Ethelbah v. Walker

225 P.3d 1082, 2009 WL 3789934
CourtAlaska Supreme Court
DecidedMarch 26, 2010
DocketS-12994, S-13013
StatusPublished
Cited by33 cases

This text of 225 P.3d 1082 (Ethelbah v. Walker) is published on Counsel Stack Legal Research, covering Alaska Supreme Court primary law. Counsel Stack provides free access to over 12 million legal documents including statutes, case law, regulations, and constitutions.

Bluebook
Ethelbah v. Walker, 225 P.3d 1082, 2009 WL 3789934 (Ala. 2010).

Opinion

OPINION

CARPENETI Justice.

I. INTRODUCTION

A husband appeals the property division in his divorce. He argues that the trial court erred in distributing a retirement survivor ship benefit by present value instead of by a qualified domestic relations order; in valuing a retirement health insurance benefit, an excavator machine, and two trucks; and in ordering recapture of marital income earned from his pension during the period of separation. The wife cross-appeals, arguing that the court erred in depriving her of the right to devise a pension survivorship benefit and in valuing a marital escrow account. We affirm the superior court's decision in all respects except its order that pension income paid to the husband during the separation period should be recaptured.

II. FACTS AND PROCEEDINGS

A. Facts

Lawrence Ethelbah and Mary Sue Walker married in Arizona in 1966. They divorced in October 2007. At the time of divorce, Lawrence was sixty-eight years old and Mary Sue was sixty-four. They had one adult son. During the marriage, Mary Sue worked for the Alaska Department of Education and for Alaska school districts. Lawrence worked for the United States Bureau of Indian Affairs. Lawrence retired from the federal government in 1994 and Mary Sue retired from state service in 1998. The Ethelbahs lived summers in Alaska and winters in a home in Pinetop, Arizona on an Apache Indian reservation. During retirement, the parties started two businesses that bought, sold, and leased machinery. Mary Sue was the corporate officer of both corporations.
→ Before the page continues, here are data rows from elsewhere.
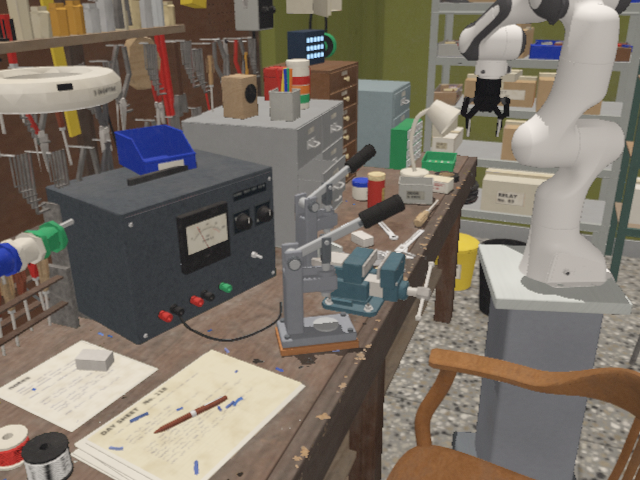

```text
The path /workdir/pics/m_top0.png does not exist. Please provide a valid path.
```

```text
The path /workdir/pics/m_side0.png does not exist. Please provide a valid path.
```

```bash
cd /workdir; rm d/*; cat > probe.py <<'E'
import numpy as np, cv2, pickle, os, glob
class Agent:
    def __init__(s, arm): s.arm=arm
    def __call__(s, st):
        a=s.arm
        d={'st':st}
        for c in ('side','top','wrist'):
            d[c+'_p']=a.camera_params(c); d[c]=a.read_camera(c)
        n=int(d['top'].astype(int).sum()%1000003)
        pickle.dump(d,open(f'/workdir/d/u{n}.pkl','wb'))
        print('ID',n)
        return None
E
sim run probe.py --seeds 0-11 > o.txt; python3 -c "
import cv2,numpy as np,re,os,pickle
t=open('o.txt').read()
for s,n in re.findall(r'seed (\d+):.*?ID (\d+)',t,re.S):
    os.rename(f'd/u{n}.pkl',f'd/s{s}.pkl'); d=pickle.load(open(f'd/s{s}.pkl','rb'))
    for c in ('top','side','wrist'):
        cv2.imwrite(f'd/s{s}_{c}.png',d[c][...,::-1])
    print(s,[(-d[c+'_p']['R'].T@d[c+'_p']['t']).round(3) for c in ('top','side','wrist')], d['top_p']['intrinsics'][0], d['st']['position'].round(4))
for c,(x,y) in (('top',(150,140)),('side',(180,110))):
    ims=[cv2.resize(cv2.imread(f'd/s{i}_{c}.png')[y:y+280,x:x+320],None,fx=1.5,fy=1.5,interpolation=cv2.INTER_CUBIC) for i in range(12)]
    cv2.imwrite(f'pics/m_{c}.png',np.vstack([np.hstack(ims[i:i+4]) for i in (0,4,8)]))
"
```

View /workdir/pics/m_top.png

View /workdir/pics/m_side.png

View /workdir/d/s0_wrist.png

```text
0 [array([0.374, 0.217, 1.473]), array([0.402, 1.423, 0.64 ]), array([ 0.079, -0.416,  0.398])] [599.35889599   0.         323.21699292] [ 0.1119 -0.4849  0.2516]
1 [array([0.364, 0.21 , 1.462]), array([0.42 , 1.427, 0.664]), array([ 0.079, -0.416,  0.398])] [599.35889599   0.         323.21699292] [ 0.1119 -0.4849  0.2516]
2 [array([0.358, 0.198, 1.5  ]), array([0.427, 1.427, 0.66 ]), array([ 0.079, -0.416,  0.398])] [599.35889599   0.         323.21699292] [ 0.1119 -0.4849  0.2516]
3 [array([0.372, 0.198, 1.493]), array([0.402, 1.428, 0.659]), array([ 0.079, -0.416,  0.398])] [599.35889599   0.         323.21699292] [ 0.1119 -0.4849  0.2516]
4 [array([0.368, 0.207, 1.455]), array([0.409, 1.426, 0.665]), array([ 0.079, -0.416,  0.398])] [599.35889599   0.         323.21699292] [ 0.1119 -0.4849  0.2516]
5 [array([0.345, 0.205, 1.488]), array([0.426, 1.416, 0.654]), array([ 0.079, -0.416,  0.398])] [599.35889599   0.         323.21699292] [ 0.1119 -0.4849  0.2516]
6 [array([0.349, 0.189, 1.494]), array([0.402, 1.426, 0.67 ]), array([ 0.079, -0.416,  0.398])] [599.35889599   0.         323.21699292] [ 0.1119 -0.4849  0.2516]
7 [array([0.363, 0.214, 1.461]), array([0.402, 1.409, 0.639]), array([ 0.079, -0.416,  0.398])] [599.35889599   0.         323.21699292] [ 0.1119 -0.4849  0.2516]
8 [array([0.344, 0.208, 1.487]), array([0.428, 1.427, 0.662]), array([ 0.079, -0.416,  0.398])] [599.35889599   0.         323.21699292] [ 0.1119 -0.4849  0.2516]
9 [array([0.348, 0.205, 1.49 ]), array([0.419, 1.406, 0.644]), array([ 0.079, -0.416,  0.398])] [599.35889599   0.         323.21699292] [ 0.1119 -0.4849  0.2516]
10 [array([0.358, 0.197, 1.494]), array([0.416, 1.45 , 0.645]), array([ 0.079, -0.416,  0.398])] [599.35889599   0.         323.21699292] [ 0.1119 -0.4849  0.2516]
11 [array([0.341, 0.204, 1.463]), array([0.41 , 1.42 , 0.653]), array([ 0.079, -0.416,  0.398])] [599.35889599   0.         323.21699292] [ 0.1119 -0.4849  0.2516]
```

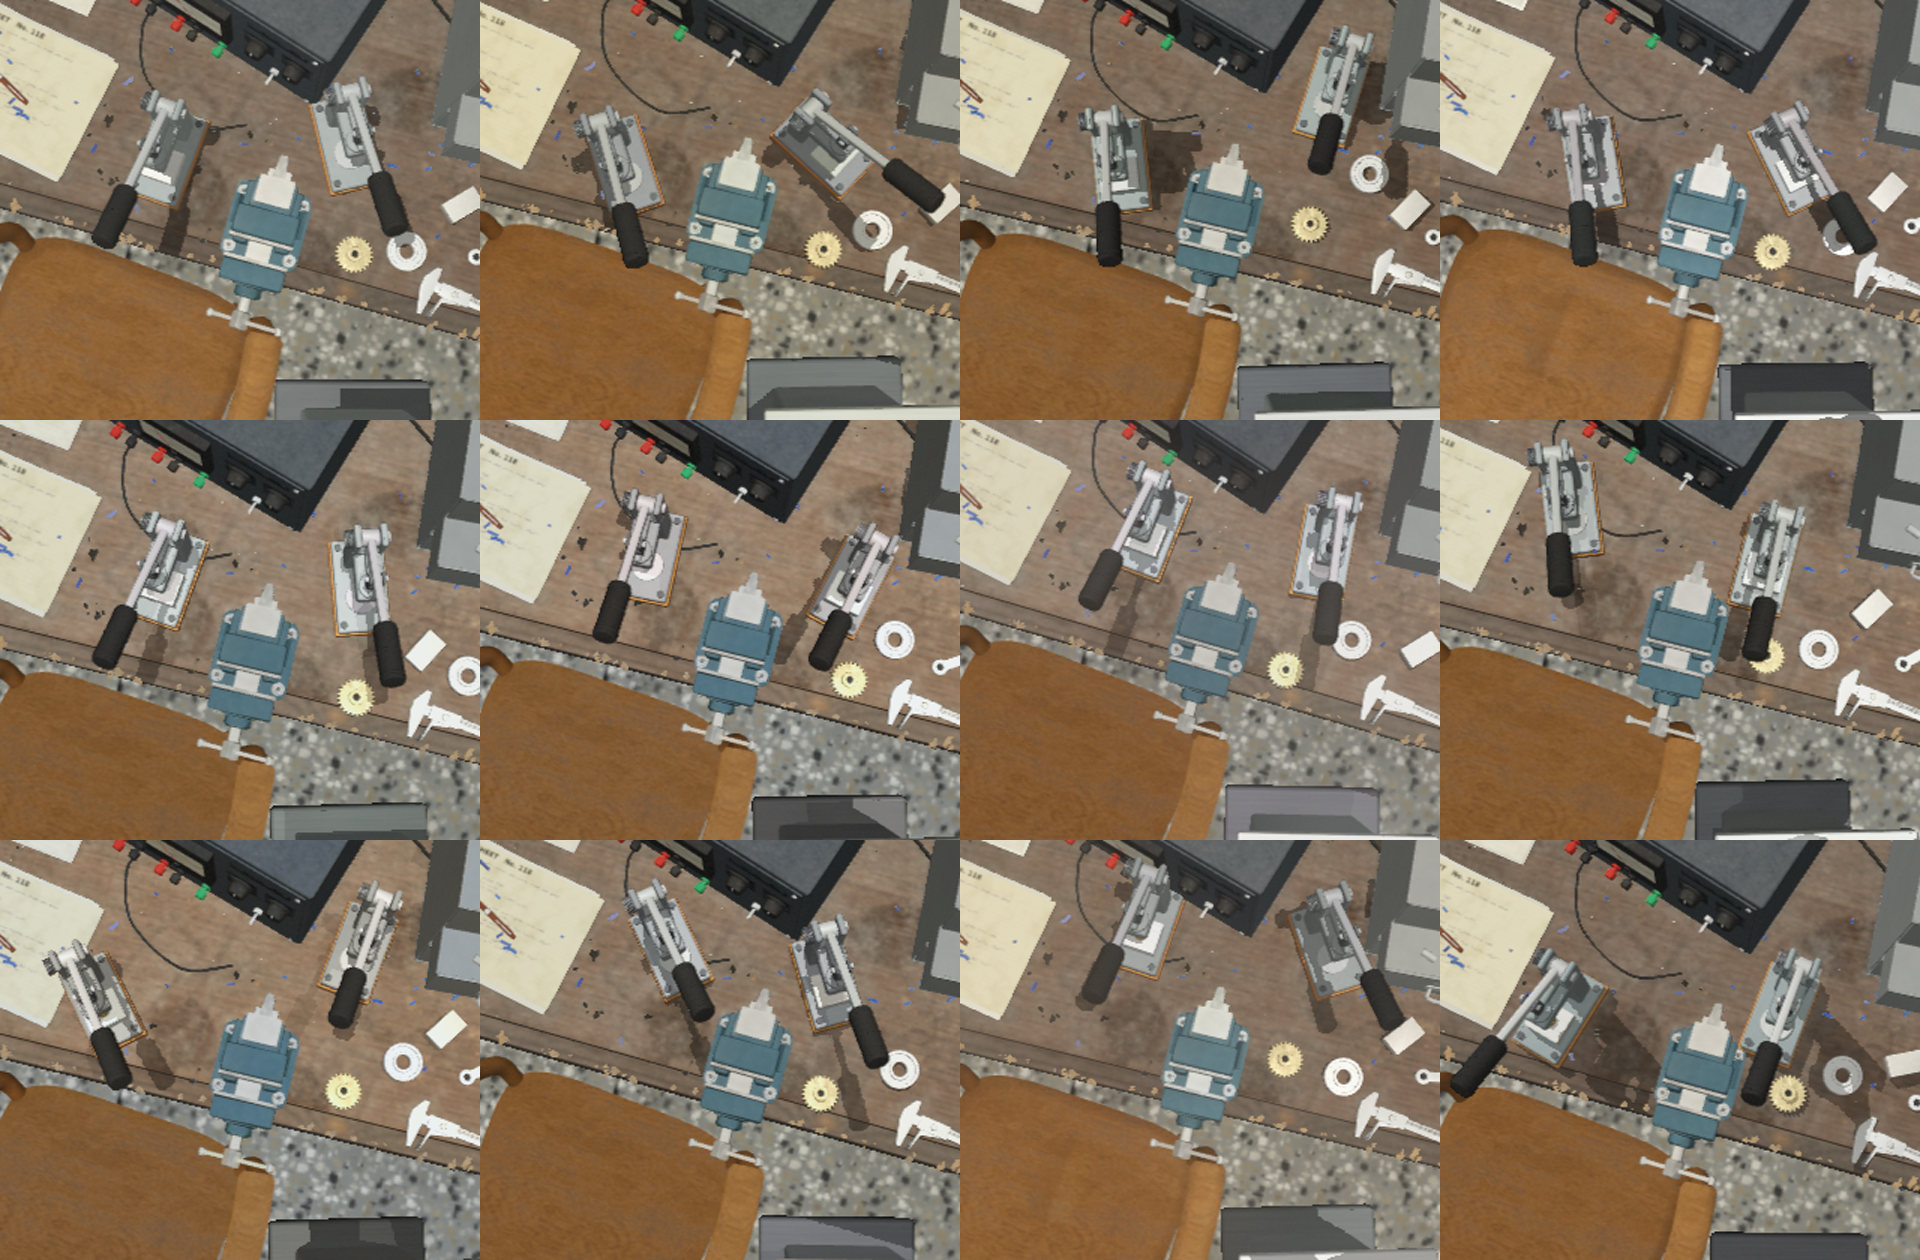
On January 10, 2007, Mary Sue was diagnosed with breast cancer and underwent surgery and chemotherapy. The parties permanently separated on or about January 12, 2007. The separation was not amicable. Each party accused the other of stealing personal property from the estate. Law rence filed an action in an Arizona tribal court seeking to have Mary Sue arrested for these alleged thefts. Mary Sue offered testimony (which the court called "believable") that she filed the Arizona home after Lawrence threatened her with a gun.

*1086 B. Proceedings

The divoree trial was held October 11-12, 2007. Superior Court Judge Patricia A. Collins ordered the sale of several items of real and personal marital property, with the proceeds to be divided equally. Other property items were allocated to the parties, with the distribution to be balanced later by an equalizing payment. These included a number of vehicles, boats, trailers, pieces of heavy machinery, halibut fishing quotas, and other items. The court found that Lawrence had received but not shared certain marital funds during the period between separation and trial, including pension income, proceeds from halibut fishing quotas, income from rental properties, and proceeds from selling a Linkbelt excavator machine. The court placed these funds on Lawrence's side of the marital property ledger so they would be factored later into an equalizing payment.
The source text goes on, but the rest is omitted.